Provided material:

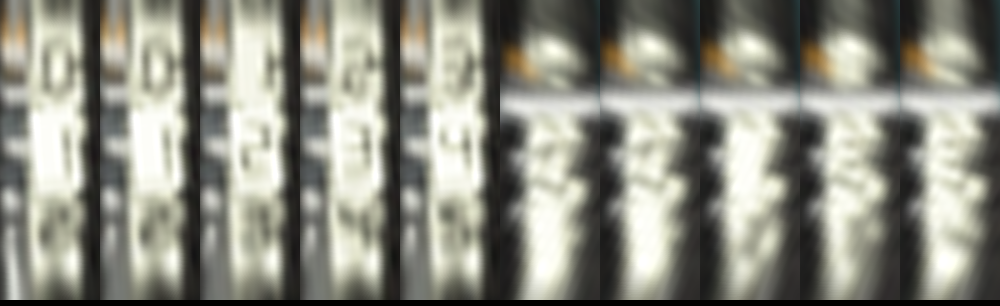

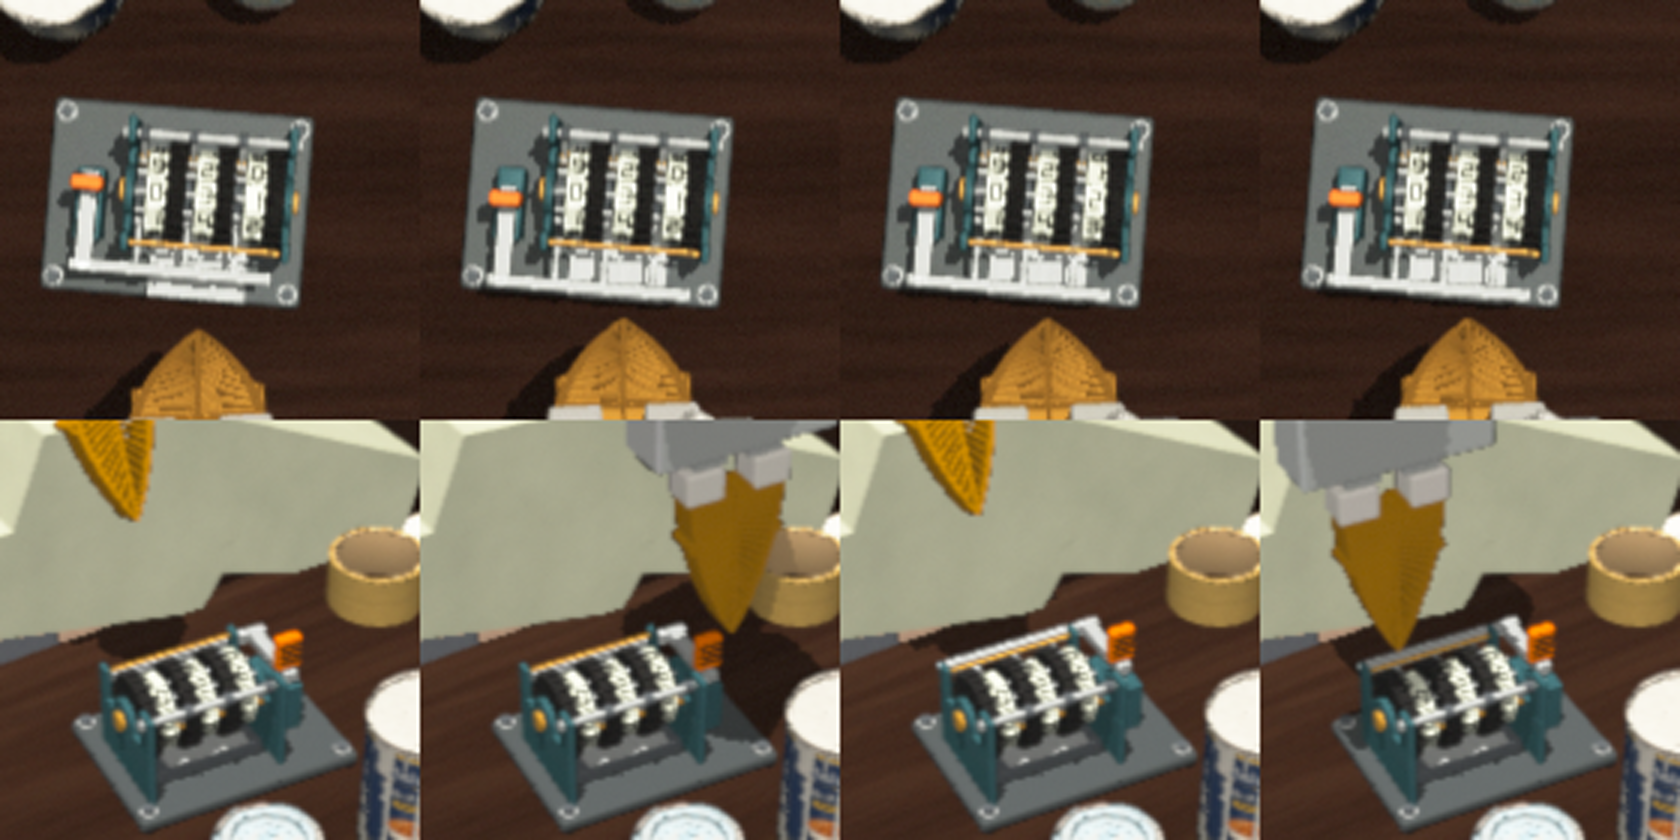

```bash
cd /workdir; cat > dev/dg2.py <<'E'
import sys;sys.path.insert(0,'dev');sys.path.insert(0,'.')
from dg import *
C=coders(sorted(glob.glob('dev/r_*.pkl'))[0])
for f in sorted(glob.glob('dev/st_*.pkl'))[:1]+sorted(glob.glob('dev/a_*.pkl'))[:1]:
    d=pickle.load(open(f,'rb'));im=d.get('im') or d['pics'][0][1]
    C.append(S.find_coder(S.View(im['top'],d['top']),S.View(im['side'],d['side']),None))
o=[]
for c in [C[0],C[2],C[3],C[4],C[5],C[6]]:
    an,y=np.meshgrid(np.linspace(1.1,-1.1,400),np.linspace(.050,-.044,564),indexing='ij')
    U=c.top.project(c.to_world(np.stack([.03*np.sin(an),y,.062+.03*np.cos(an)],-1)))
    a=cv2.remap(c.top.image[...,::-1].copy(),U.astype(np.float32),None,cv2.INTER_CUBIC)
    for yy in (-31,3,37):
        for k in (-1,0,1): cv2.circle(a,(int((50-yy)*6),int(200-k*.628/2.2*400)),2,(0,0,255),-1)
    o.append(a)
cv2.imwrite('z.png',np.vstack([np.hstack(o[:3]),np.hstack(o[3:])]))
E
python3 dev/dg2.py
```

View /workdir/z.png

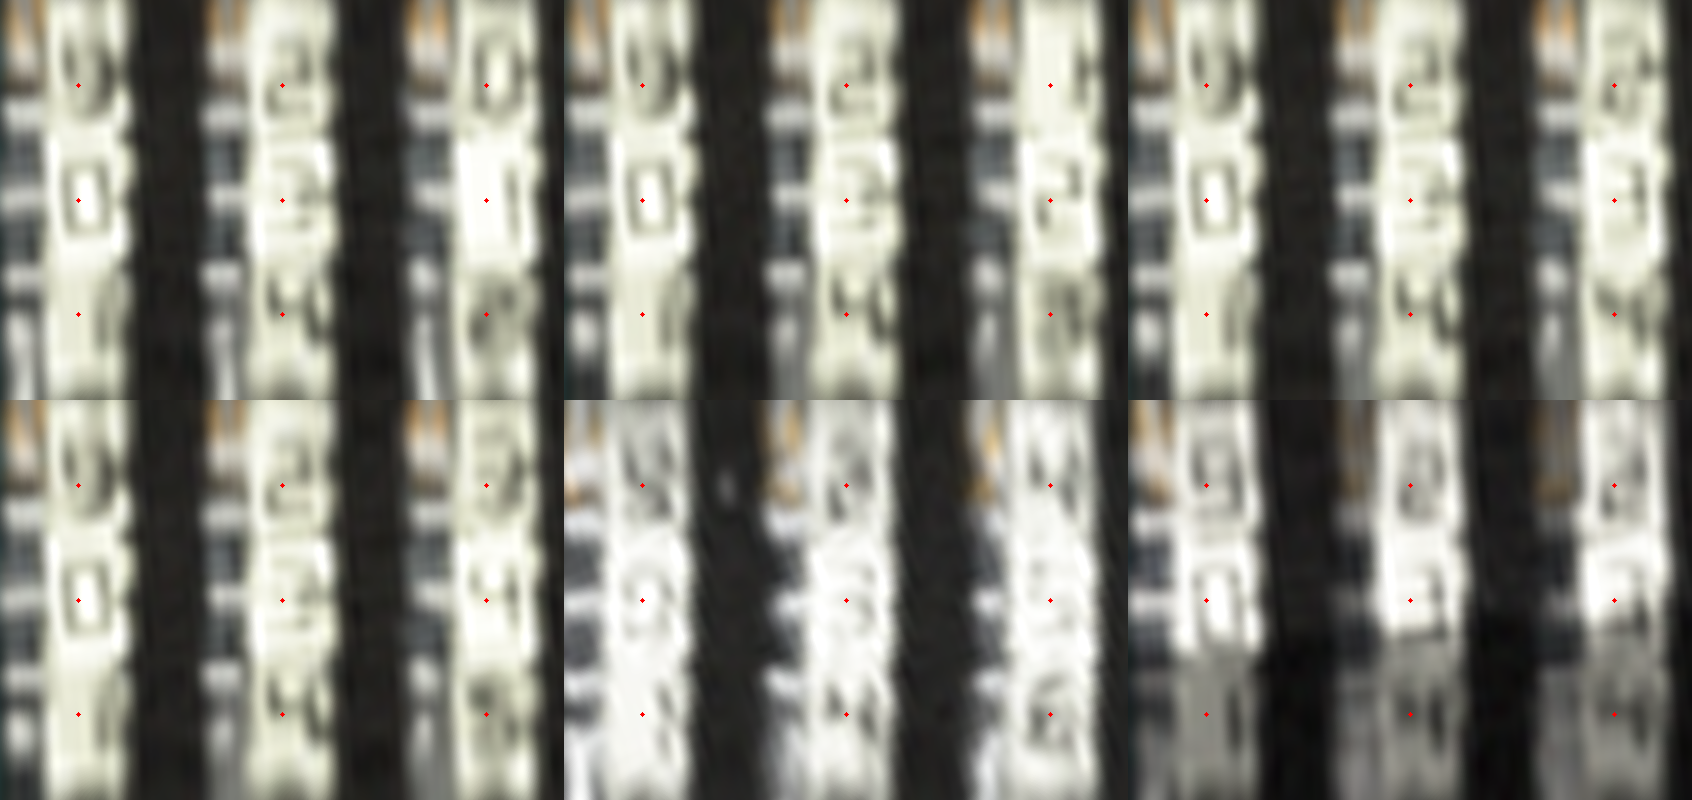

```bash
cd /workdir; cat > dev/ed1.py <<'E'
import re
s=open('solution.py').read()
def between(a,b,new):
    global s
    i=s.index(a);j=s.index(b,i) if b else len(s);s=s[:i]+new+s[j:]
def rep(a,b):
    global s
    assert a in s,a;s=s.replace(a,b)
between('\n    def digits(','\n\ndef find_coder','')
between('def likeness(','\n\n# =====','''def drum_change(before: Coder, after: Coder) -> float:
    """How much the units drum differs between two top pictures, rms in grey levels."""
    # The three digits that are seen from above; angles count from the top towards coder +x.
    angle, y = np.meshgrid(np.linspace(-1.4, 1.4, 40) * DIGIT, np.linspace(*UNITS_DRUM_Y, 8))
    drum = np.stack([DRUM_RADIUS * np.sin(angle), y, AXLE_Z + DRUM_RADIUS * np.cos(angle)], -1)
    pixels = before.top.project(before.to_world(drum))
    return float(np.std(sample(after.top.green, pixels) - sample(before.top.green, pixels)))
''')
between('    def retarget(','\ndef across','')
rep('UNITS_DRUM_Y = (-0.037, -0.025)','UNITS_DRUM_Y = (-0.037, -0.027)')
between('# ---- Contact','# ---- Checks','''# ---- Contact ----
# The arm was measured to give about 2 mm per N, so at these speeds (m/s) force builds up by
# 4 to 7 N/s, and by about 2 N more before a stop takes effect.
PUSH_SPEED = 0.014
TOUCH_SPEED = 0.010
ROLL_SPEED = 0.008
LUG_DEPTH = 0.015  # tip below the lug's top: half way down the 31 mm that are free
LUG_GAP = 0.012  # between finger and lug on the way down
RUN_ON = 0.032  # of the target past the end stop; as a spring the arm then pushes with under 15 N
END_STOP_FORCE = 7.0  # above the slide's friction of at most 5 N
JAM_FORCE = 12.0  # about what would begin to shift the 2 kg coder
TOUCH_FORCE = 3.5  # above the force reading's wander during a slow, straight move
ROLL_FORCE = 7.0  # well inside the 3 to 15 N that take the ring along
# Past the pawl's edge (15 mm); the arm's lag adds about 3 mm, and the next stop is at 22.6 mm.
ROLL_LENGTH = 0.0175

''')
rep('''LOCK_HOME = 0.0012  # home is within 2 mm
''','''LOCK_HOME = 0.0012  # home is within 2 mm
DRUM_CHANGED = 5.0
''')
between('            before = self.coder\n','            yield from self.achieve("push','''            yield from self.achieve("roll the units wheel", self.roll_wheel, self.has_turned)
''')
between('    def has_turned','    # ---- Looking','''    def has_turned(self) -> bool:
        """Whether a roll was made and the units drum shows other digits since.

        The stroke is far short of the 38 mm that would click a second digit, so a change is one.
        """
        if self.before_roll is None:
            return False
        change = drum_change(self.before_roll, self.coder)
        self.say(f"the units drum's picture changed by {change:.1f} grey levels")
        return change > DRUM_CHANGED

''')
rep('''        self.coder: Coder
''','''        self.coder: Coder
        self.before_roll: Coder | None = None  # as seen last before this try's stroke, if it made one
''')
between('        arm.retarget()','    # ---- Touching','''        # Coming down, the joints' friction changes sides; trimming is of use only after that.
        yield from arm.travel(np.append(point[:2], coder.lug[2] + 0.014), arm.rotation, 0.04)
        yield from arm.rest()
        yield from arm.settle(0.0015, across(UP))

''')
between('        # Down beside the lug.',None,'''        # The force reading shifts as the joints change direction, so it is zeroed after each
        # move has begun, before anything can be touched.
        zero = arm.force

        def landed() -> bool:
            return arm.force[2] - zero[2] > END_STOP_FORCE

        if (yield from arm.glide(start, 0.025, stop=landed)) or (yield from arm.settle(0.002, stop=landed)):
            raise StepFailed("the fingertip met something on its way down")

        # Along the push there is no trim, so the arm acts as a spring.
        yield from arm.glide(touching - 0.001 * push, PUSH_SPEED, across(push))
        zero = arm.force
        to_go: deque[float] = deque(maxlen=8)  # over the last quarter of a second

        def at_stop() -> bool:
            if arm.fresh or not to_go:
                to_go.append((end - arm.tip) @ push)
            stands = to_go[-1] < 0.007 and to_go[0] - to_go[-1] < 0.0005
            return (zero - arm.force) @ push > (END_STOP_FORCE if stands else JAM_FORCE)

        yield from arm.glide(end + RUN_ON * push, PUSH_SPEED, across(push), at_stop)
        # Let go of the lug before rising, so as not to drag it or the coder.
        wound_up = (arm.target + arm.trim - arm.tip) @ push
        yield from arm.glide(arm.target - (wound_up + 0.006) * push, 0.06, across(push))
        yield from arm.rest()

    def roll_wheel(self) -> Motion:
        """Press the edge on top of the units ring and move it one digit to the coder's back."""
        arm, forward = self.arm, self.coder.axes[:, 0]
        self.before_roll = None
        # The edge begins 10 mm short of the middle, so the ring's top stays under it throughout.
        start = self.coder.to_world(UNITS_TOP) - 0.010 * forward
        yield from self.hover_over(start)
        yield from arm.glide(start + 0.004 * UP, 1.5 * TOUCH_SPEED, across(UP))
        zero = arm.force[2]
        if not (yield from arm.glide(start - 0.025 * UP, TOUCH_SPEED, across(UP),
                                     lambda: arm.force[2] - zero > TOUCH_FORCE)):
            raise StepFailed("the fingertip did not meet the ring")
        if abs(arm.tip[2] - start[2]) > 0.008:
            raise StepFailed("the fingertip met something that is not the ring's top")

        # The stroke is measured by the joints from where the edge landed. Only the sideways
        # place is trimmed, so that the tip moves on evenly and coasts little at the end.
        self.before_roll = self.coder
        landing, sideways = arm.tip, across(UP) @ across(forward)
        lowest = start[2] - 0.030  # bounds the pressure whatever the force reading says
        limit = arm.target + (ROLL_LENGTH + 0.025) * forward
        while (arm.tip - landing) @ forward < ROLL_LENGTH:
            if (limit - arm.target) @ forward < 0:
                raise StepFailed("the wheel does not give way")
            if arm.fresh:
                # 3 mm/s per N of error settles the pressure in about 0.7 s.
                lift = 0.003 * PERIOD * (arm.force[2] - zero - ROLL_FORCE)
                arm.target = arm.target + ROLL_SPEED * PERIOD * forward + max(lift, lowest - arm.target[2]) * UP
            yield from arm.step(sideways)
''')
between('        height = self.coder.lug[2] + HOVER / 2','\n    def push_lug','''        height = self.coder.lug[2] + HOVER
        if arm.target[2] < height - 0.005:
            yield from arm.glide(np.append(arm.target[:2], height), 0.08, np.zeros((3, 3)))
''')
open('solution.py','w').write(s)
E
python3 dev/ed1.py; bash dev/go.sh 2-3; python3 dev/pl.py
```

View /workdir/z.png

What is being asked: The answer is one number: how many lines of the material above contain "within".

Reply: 2